The Rolling Stones by Robert A. Heinlein

‘They intended to. Hazel said she would be home in forty-five minutes.’

‘There’s a bare possibility that they are still with the Eakers. We’ll find out.’ He lunged toward the door.

The twins returned to find their home and City Hall as well in turmoil. They had been spending an interesting and instructive several hours with old Charlie.

Their father turned away from the Stone’s radio and demanded, ‘Where have you two been?’

‘Just over in Charlie’s hole. What’s the trouble?’

Roger Stone explained. The twins looked at each other. ‘Dad,’ Castor said painfully, ‘you mean Hazel took Mother out in our scooter?’

‘Certainly.’ The twins questioned each other wordlessly again.

‘Why shouldn’t she? Speak up.’

‘Well, you … well, it was like this —’

‘Speak up!’

‘There was a bearing wobble, or something, in one of the gyros,’ Pollux admitted miserably. ‘We were working on it’
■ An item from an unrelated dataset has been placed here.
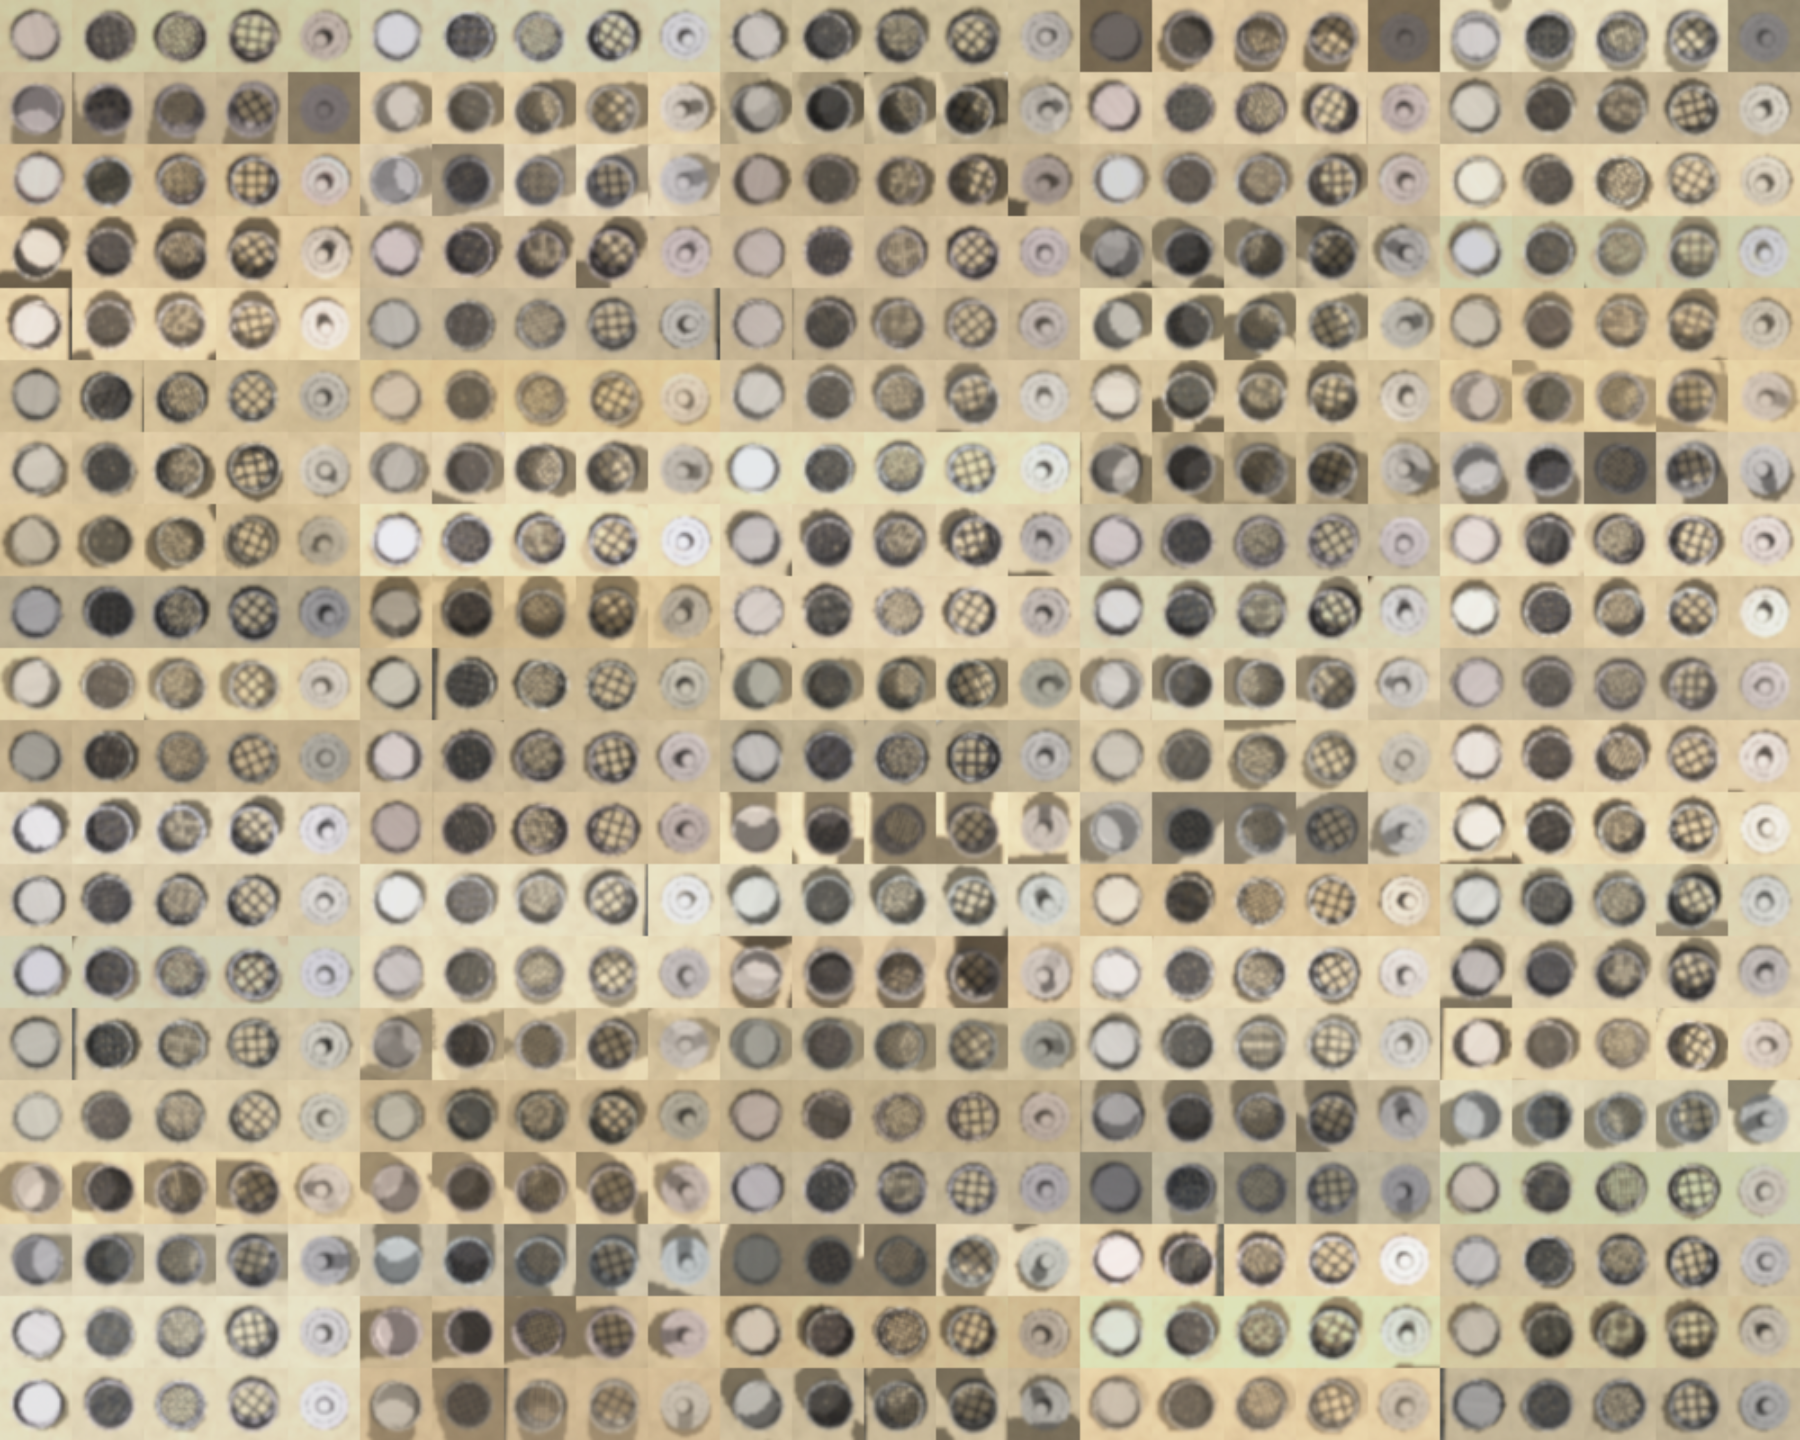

‘You were? In Charlie’s place!’

‘Well, we went over there to see what he had in the way of spare parts and, well, we got detained, sort of.’

Their father looked at them for several seconds with no expression of any sort. He then said in a flat voice, ‘You left a piece of ship’s equipment out of commission. You failed to log it. You failed to report it to the Captain. He paused. ‘Go to your room.’

‘But Dad! We want to help!’

‘Stay in your room; you are under arrest’

The twins did as they were ordered. While they waited, the whole of Rock City was alerted. The word went out: the doctor’s little boy is missing; the boy’s grandmother is missing. Fuel up your scooters; stand by to help. Stay on this wave length.

‘Pol, quit muttering!’

Pollux turned to his brother. ‘How can I help it?’

‘They can’t be lost, not really lost. Why, the stereo itself would stand out on a screen like a searchlight’

Pollux thought about it ‘I don’t know. You remember I said I thought we might have a high-potential puncture in the power pack?’

‘I thought you fixed that?’

‘I planned to, just as soon as we got the bugs smoothed out in the gyros.’

Castor thought about it ‘That’s bad. That could be really bad.’ He added suddenly, ‘But quit muttering, just the same. Start thinking instead. What happened? We’ve got to reconstruct it’

‘ “What happened?” Are you kidding? Look, the pesky thing tumbles, then anything can happen. No control.’

‘Use your head, I said. What would Hazel do in this situation?’

They both kept quiet for some moments, then Pollux said, ‘Cas, that derned thing always tumbled to the left, didn’t it? Always.’

‘What good does that do us? Left can be any direction.’

‘No! You asked what Hazel would do. She’d be along her homing line, of course — and Hazel always oriented around her drive line so as to get the Sun on the back of her neck, if possible. Her eyes aren’t too good.’

Castor screwed up his face, trying to visualise it. ‘Say Eakers’ is off that way and City Hall over here; if the Sun is over on this side, then, when it tumbles, she’d vector off that way.’ He acted it with his hands.

‘Sure, sure! When you put in the right coordinates, that is. But what else would she do? What would you do? You’d vector back — I mean vector home.’

‘Huh? How could she? With no gyros?’

‘Think about it Would you quit? Hazel is a pilot. She’d ride that thing like a broomstick.’ He shaped the air with his hands. ‘So she’d be coming back, or trying to, along here — and everybody will be looking for her way over here.’

Castor scowled. ‘Could be.’

‘It had better be. They’ll be looking for her in a cone with its vertex at Eakers’ — and they ought to be looking in a cone with its vertex right here, and along one side of it at that’

Castor said, ‘Come along!’

‘Dad said we were under arrest’

‘Come along!’

City Hall was empty, save for Mrs Fries who was standing watch, red-eyed and tense, at the radio. She shook her head. ‘Nothing yet.’